PROKUPECZ: Yes. So, they are still on the run. What's really interesting is that there was this lawyer who claims to represent them. She told us in a statement that they weren't going anywhere. That they were going to come back, that they just left for security reasons but they were planning to be back here today at 4 o'clock for an arraignment.

It's now 11 o'clock and they're nowhere to be found. And as you've said the U.S. marshals and the fugitive task force are out searching them, for them. But there is a lot of back and forth here as to whose fault this is. Is it the sheriff's fault? Is it the prosecutor's fault?

Take a listen to some of what the prosecutors said explaining some of what happened here.


KAREN MCDONALD, OAKLAND COUNTY PROSECUTOR: The prosecutor's office doesn't arrest people. We were in constant communication with the sheriff's office. Our prosecutors that were leading the case and they were surveilling them and we were told they were surveilling them. We were getting updates about the cell phone pinging. And they -- they conveyed to us that they were confident where the two people were.

(END VIDEO CLIP) PROKUPECZ (on camera): And Don, lastly also, what happened was

several hours ago I spoke to the undersheriff here. He said the last time they talked to the lawyers for these parents was around 4 o'clock.


And at that time the lawyer said they had not spoken to their clients. So, of course now the big question is, where are they? There are certainly does not appear any, any reason to believe that at this point that the parents intend to surrender, Don.

LEMON: It is really it is so bizarre. I mean what happened to you there at this evening with the parents, and of course this horrific, horrific shooting with four -- with teenagers dead.

Thank you, Shimon. I appreciate it.

I want to bring in CNN senior law enforcement analyst and former FBI deputy director, Andrew McCabe.
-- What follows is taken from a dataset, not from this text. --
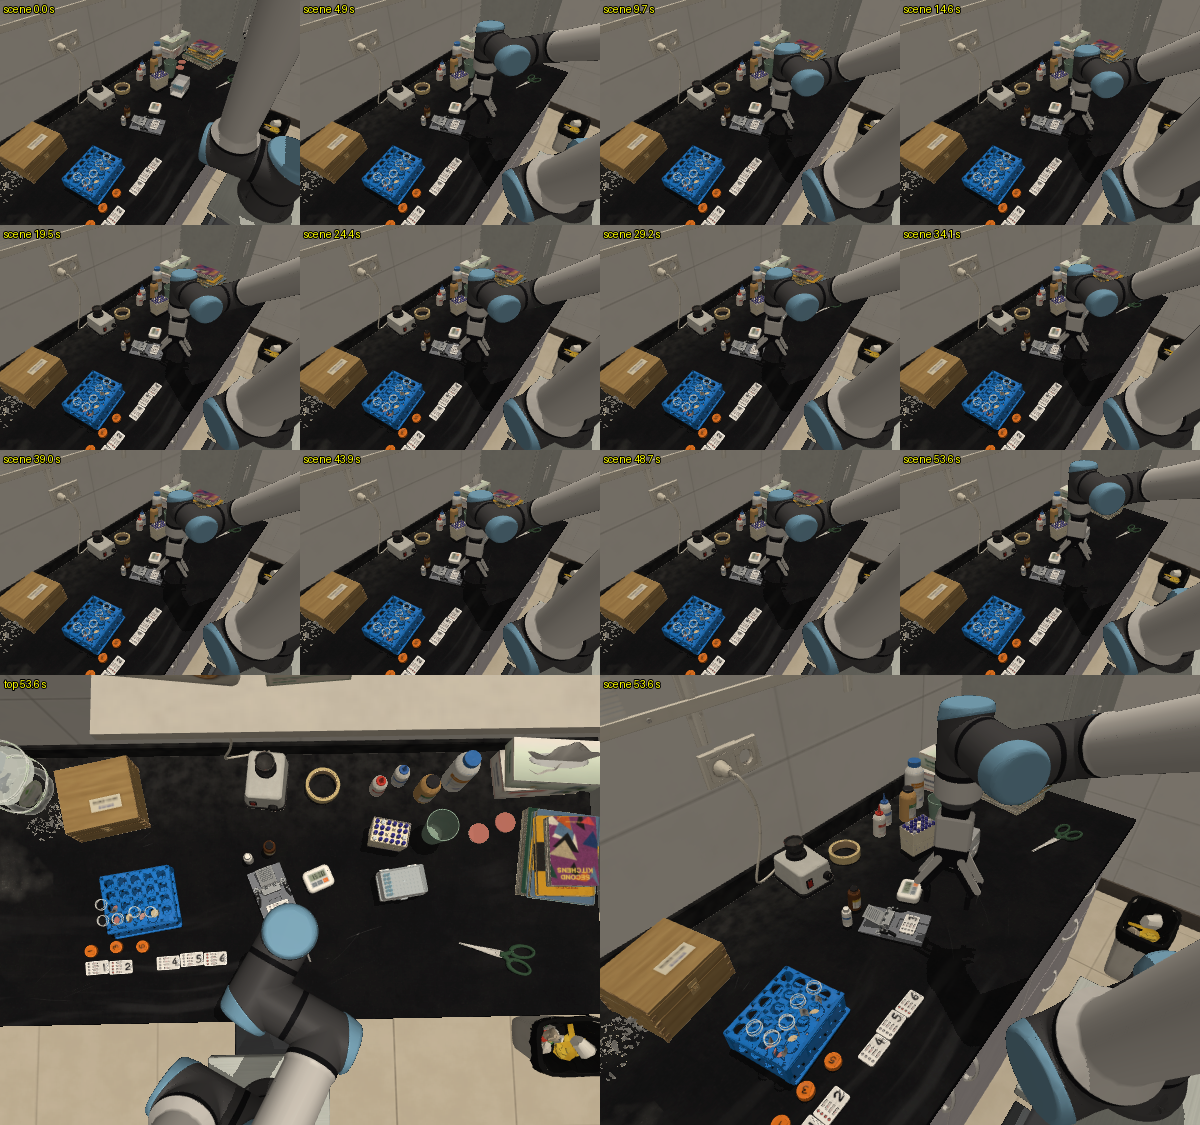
And Casey Jordan as well join -- they both join us.

Good evening to both of you.

Andrew, the Crumbleys withdrew $4,000 today reportedly from the ATM. About a half hour from Oxford. How much will that help law enforcement track them down? It's interesting, $4,000. I mean, that's a lot of money to be able to withdraw from an ATM. There's usually a limit.

ANDREW MCCABE, CNN SENIOR LAW ENFORCEMENT ANALYST: It is. And obviously those limits can be different for different people. I'm not sure how they work that out. But, you know, these are exactly the sorts of things that the FBI and the marshals and the sheriffs are looking at right now. So, you are going to take every single fact you know about these people.

Former addresses, colleagues, neighbors, friends, family members, e- mail addresses, phone numbers, known credit cards, ATM cards, all of that can be helpful when you are trying to find someone who's on the run. It's very, very hard, Don, to be on the run.

It takes an enormous amount of money and it usually takes someone who has the cunning and the street smarts to be able to pull it off. It doesn't look like these two people fit that description, so I would expect that they will be caught, you know, sometime in the not-too- distant future.

But law enforcements have got their work cut out for them now because this is a situation that really never should have happened.

LEMON: Yes. Listen, Casey, I've got to ask you, there were so many red flags outlined by the prosecutor. Listen and then we'll talk about it.

(BEGIN VIDEO CLIP) MCDONALD: The morning of the shooting the next day, Ethan Crumbley's teacher came upon a note on Ethan's desk which alarmed her to the point that she took a picture of it on her cell phone.

The note contains the following. A drawing of a semiautomatic handgun pointing at the words, quote, "the thoughts won't stop, help me," end quote. In another section of the note with the drawing of the bullet with the following words above that bullet, quote, "blood everywhere," end quote.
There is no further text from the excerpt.